Y así un buen día el despacho quedó vacío. Ya no me importaba ver la ciudad desde las alturas. Algo de nostalgia me invadió de repente, sabía que quería  volver a tener un jefe tan humano y bondadoso como había tenido, aunque en ésta vida no se puede volver atrás.



HACIA EL PRESENTE

Integrante de Escritores Creativos Mónica Marchesky I

AL MAR

Después de tantos años, subí la estrecha escalera que daba al ático en aquella casona solariega. En él se encontraban enseres atesorados por los antiguos habitantes en un perfecto orden. Un librero con puertas de vidrio biselado enmarcado en roble oscuro con tomos de grandes novelistas del momento,  
influencia de la literatura francesa: Balzac, Zolá, Proust…

Sobre él, un cuadro con marco en polvo de oro. En sepia, la dama del cuadro lucía un gran sombrero al que acomodaba con una mano. La otra, sostenía una sombrilla terminada en delicadas puntillas, amparándola tal vez de un sol irascible. Los lazos de terciopelo cubrían el largo de la falda en un cuerpo esbelto y provocativo.

Descorrí los trozos de tela de la pequeña ventana de la buhardilla y un haz de luz iluminó un arcón de arce con tachas de hierro.

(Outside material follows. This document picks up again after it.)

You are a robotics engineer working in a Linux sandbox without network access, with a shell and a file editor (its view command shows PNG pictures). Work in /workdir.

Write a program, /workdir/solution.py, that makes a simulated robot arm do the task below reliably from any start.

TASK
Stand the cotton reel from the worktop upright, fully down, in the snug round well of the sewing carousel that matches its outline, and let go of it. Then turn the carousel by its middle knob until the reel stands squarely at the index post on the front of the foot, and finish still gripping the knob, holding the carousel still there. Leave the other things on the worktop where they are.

En la cerradura, un candado sin traba, de épocas pasadas incitó mi curiosidad. Al abrirlo, un aroma de humedad perfumó mis sentidos.

Una muñeca con cabeza de loza, sonreía y unos ojos azules con pestañas que se asemejaban a cepillitos de cerda me miraban incrédula. El vestido ennegrecido por el polvo y el uso de una niña desconocida que posiblemente había depositado en ella la ilusión de su futura maternidad.

La carátula desvanecida de un libro suscitó mi atención: Un hombre sentado al escritorio leía tomando su monóculo. Una luz mortecina y amarillenta perfilaba tras él, su figura inmóvil. Las hojas del libro estaban casi amarronadas y diminutos agujeros perforaban las esquinas en la totalidad del volumen. Al abrirlo, un objeto reseco con tonos apenas visibles escapó de él: era una pequeña flor que tal vez hubiese colmado deseos de amor pasando con ese recuerdo a la posteridad. Una dedicatoria acariciaba la introducción: “Para la dueña de mis pensamientos a quien le rindo todos mis respetos y a quien brindo este presente, esperando que la señora de mis sueños no se sienta ofendida”

El libro narraba una historia de amor intenso. Sus personajes ataviados en sedas y polainas, enmarcados en una ética muy lejana donde reinaba el romanticismo. Narraba el entusiasmo por la lírica, la poesía y la literatura, modelando actitudes y lenguaje. Las parejas viajaban en volantas acompañadas por los esclavos que se rendían solícitos a sus requerimientos. Los principales personajes de la trama, concurrían a ocasionales picnic, donde la naturaleza brindaba todo su esplendor. Los padres habían convenido para ellos destinos en una posible unión.



Esa época había pertenecido a personas ya inexistentes  de las cuales no podía tener más referencias. Solo el arcón las contenía con un espíritu de delicado romanticismo que fue desapareciendo lentamente al paso de nuevas formas de vida y marcado inicialmente por la Revolución Industrial a fines del siglo XVIII. Un acontecimiento importante de la historia del mundo, iniciado principalmente por Francia, Alemania e Inglaterra, multiplicando bienes y servicios. Esto cerró una instancia diferente de la vida y costumbres de una generación. Del mismo modo cerré yo el libro. El señor del monóculo lo dejó sobre el escritorio y con los ojos entrecerrados apoyó su cabeza sobe el respaldo del sillón. 
Coloqué el libro en su refugio y escapé del pasado, dejándolo a quien le pertenecía.